17. I'm very happy that my physiotherapist is an awesome guy. The one I had for "crutch 101"? Not so much. In particular, he seemed very confused and unwilling to accept the concept that I didn't have a boyfriend at home.

Wednesday, January 21, 2015

Day 4

Day two of working from my bed and day four since I broke my ankle. 

The pain is mostly manageable. I slept better than I thought I would last night - I was in bed and fell asleep quite early (9:30ish) and slept most of the night. I was up maybe around 1:00 for an hour or so (read some blogs) and then again around 4:00. I wasn't really up because of pain; more that it gets awkward only being able to sleep on my back. My pain levels seem to be greatly reduced at night. I learned the hard way this morning that they come back quickly. I got up to go to the bathroom about five hours since taking my last meds and the feeling of the pressure flooding into my foot was quite overwhelming.
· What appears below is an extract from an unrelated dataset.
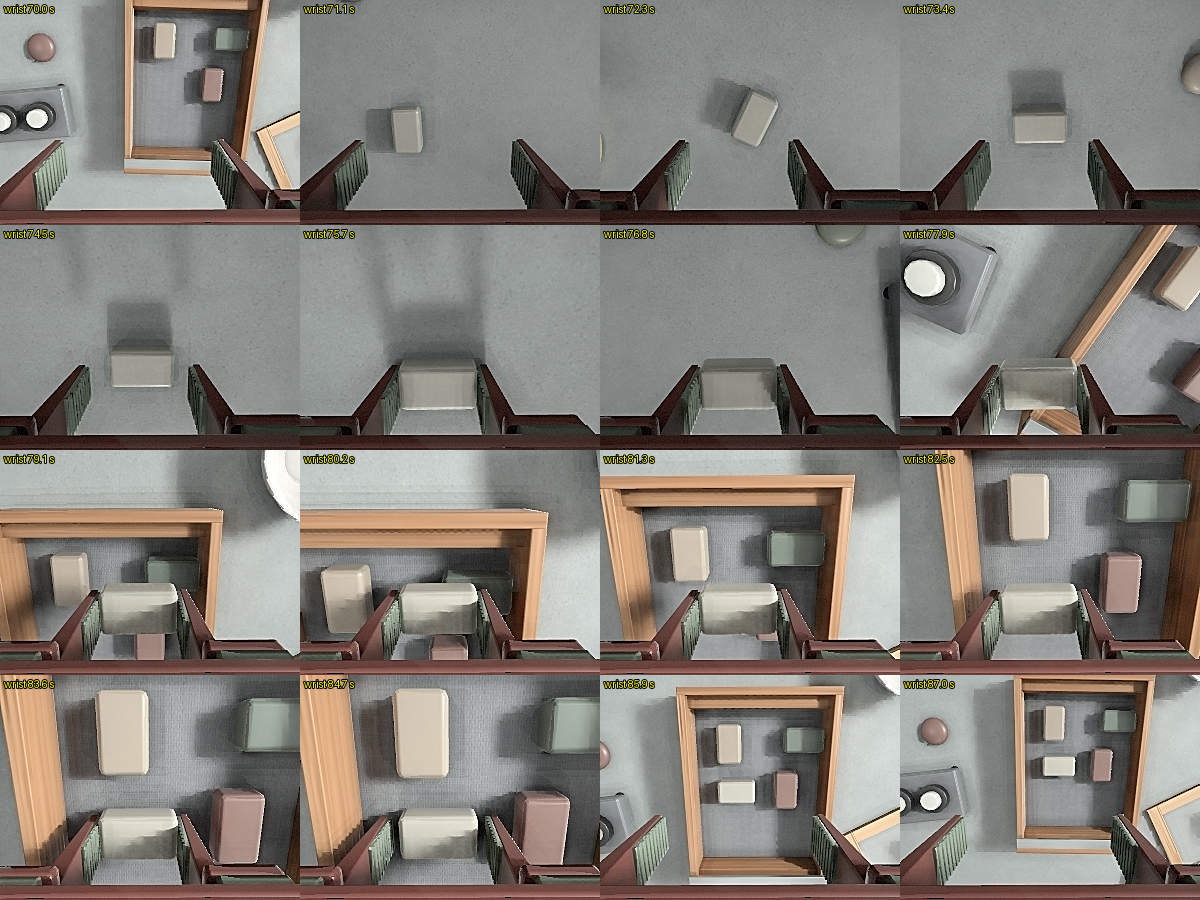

I was concerned that I might be bleeding from one of my incisions, but if it was it was nothing severe enough to seep through (which I was told was when I would need to worry/go back to the ortho clinic).

I'm not feeling as dehydrated now, which is good. Post-surgery I felt like I couldn't get enough liquids into me. I think the meds give me a bit of dry mouth, but I at least felt mostly human today. Appetite is not back yet, but I think I've eaten more than yesterday at least.

Getting food prepared is actually what I discovered is super annoying today. Actually there's the challenge of preparing food, and then there's the challenge of moving it somewhere to eat it. I asked Mar to help me put my meals in ziplocks and then I can leave that in the fridge in a bag so it's at least transportable for me out to the living room. Even something super simple like cooking up some ground chicken with spices seems arduous because I'd have to stand there the whole time propped up on my crutches (not to mention trying to reach in the cupboards for spices!). 

I feel like I mostly have my wits about me, but the meds definitely do fatigue me/leave me a little bit lightheaded sometimes. 

I spoke to my boss today and I'm not going to wind up going to our AGM this week-end. It was actually after I was telling him about the blood rushing to my foot/feeling like it was bleeding that he was like "yeah, you're not coming". It's probably the best decision and hopefully no one looks down on me for it.